A case clearly arises under the Constitution for purposes of § 1331 when the plaintiff claims, for example, that a government officer or employee, acting in his or her official capacity, injures the plaintiff by taking an action that violates a provision of the Constitution or by acting pursuant to an unconstitutional statute. The federal question jurisdiction of the district courts also encompasses causes of action created by federal statutes, such as 42 U.S.C. § 1983, which explicitly authorizes a private remedy for acts that are taken under color of state law and violate rights secured by federal law./12/ In such cases, federal law both creates the cause of action, supplying the underlying substantive rules that govern defendants’ conduct, and authorizes plaintiffs to enforce the rights created.
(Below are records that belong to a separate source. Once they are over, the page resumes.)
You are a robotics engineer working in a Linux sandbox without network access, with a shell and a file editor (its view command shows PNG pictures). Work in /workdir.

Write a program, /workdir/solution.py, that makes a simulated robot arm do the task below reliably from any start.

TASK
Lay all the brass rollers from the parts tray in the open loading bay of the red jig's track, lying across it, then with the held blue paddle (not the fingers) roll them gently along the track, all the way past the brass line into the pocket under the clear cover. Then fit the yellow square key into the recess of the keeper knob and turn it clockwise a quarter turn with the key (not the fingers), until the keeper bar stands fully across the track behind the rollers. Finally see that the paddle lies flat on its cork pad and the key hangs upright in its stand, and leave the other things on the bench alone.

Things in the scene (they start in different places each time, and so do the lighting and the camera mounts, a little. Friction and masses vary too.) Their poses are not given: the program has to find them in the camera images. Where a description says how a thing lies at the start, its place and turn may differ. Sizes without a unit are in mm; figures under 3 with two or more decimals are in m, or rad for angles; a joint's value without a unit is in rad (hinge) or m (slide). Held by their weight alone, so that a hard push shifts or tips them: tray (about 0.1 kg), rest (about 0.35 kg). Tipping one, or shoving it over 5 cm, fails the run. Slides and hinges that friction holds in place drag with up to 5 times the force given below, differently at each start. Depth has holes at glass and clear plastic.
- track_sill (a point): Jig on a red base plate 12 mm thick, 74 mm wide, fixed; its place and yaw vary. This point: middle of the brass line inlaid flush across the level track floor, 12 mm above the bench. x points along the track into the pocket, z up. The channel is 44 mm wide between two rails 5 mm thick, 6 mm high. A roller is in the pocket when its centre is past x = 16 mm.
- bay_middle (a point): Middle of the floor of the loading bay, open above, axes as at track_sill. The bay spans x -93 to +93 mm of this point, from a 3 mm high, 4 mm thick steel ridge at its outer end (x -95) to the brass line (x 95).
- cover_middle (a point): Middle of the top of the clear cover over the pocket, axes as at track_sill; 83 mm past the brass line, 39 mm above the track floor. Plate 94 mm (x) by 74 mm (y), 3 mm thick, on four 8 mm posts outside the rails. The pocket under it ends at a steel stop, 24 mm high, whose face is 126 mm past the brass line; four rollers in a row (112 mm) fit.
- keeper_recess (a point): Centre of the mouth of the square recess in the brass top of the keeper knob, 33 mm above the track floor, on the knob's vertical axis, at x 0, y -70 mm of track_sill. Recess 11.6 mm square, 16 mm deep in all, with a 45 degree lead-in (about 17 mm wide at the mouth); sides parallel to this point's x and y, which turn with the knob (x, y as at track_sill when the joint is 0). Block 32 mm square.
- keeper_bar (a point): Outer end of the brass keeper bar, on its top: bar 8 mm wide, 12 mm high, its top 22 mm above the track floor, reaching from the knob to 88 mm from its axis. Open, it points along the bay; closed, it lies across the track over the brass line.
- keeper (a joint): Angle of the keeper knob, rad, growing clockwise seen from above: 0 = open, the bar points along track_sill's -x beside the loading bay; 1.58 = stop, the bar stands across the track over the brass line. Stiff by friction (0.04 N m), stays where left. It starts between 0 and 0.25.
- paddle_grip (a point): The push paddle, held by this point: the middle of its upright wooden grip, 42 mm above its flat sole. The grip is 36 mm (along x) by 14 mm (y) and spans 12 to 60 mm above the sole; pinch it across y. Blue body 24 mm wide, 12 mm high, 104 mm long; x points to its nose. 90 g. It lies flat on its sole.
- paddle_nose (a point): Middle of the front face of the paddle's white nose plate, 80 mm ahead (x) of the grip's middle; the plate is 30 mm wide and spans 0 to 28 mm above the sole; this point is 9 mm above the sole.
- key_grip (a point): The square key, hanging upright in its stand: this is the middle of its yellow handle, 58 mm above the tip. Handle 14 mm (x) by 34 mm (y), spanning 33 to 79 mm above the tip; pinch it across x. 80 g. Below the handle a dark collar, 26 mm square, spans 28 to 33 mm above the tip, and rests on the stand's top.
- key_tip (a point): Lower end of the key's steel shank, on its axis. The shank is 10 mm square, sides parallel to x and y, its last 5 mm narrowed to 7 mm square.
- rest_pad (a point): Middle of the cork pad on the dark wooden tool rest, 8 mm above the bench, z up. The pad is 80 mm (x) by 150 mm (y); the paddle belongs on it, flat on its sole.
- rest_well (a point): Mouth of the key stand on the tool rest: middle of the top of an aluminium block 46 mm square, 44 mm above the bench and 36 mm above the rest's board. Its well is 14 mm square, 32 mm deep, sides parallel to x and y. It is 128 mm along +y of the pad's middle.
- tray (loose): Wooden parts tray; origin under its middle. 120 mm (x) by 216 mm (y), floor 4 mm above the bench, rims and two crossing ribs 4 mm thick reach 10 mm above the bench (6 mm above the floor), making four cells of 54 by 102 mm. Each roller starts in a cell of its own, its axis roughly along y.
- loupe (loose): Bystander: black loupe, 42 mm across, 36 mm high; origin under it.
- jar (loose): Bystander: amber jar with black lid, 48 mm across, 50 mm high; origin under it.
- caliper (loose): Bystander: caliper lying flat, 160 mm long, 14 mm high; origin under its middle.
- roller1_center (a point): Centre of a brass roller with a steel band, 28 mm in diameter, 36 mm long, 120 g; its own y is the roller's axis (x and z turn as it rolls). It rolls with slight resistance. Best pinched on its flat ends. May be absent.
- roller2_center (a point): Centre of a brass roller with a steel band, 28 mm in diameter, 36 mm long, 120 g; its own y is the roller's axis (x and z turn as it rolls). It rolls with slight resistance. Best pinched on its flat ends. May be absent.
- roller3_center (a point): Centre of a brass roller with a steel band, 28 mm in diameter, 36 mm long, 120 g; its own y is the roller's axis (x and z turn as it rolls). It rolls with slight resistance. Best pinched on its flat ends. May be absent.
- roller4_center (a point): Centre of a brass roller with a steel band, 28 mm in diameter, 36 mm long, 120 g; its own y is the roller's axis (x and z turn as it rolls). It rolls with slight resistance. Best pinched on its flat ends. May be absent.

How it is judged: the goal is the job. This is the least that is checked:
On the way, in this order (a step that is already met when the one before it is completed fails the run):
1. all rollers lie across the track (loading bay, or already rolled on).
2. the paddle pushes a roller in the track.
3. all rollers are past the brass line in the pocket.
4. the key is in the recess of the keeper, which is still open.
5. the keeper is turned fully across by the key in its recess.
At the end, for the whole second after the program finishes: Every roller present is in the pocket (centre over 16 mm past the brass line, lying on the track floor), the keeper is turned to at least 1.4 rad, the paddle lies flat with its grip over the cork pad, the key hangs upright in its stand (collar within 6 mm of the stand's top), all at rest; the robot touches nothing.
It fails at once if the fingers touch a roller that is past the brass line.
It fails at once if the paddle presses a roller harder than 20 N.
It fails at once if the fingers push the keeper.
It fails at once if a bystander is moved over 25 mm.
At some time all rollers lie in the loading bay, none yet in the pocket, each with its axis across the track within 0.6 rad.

As Justice Stevens remarked for the Court in an opinion that canvassed § 1331 jurisprudence, “[t]he ‘vast majority’ of cases that come within this grant of jurisdiction are covered by Justice Holmes’s statement (in American Well Works v. Layne and Bowler Co.) that a ‘suit arises under the law that creates the cause of action.’”/13/ A civil action based on federal common law also arises under the laws of the United States for the purpose of jurisdiction under § 1331./14/ With rare exceptions,/15/ then, when a federal law creates the claim and the rules of decision governing it, federal jurisdiction exists./16/ The more difficult question is the converse: when, if ever, does federal question jurisdiction exist when the claim is presented under state law? A recent and colorfully written First Circuit decision refers to these cases as potentially involving "embedded" federal questions./17/
The Court interpreted § 1331 more broadly in Smith v. Kansas City Title and Trust Co./18/ than it had in American Well Works. In Smith, a bank shareholder invoked state law to challenge a bank's investment in bonds issued pursuant to an allegedly unconstitutional federal law. The plaintiff therefore sought to prevent the state bank from buying the federal bonds. Justice Holmes, in dissent, argued that the case should be regarded as arising solely under the state law defining the bank’s powers./19/ Yet, the Court held that federal jurisdiction existed because the state law claim involved an inquiry into the constitutionality of a federal statute./20/
The apparent conflict between Smith and American Well Works made it difficult to determine when federal jurisdiction existed in cases where state-created actions require an interpretation of federal law. Merrell Dow Pharmaceuticals v. Thompson/21/ added to this complexity. One count of what was otherwise a purely state law tort action against a drug manufacturer for harm caused by one of its drugs alleged that the drug was misbranded in violation of the Federal Food, Drug, and Cosmetic Act and that the violation created a presumption of negligence. The Court joined the parties in assuming that the Act did not create a private cause of action. On that assumption, the Court held that assertion of federal jurisdiction would “flout, or at least undermine, congressional intent”/22/ not to create a federal remedy for violation of federal law. Thus, Merrell Dow suggested that federal jurisdiction was not available for state-law claims which sought to enforce federal standards when there was no federal private right of action to enforce them. In doing so, Merrell Dow confused the existence of a federal claim or remedy with the presence of federal jurisdiction.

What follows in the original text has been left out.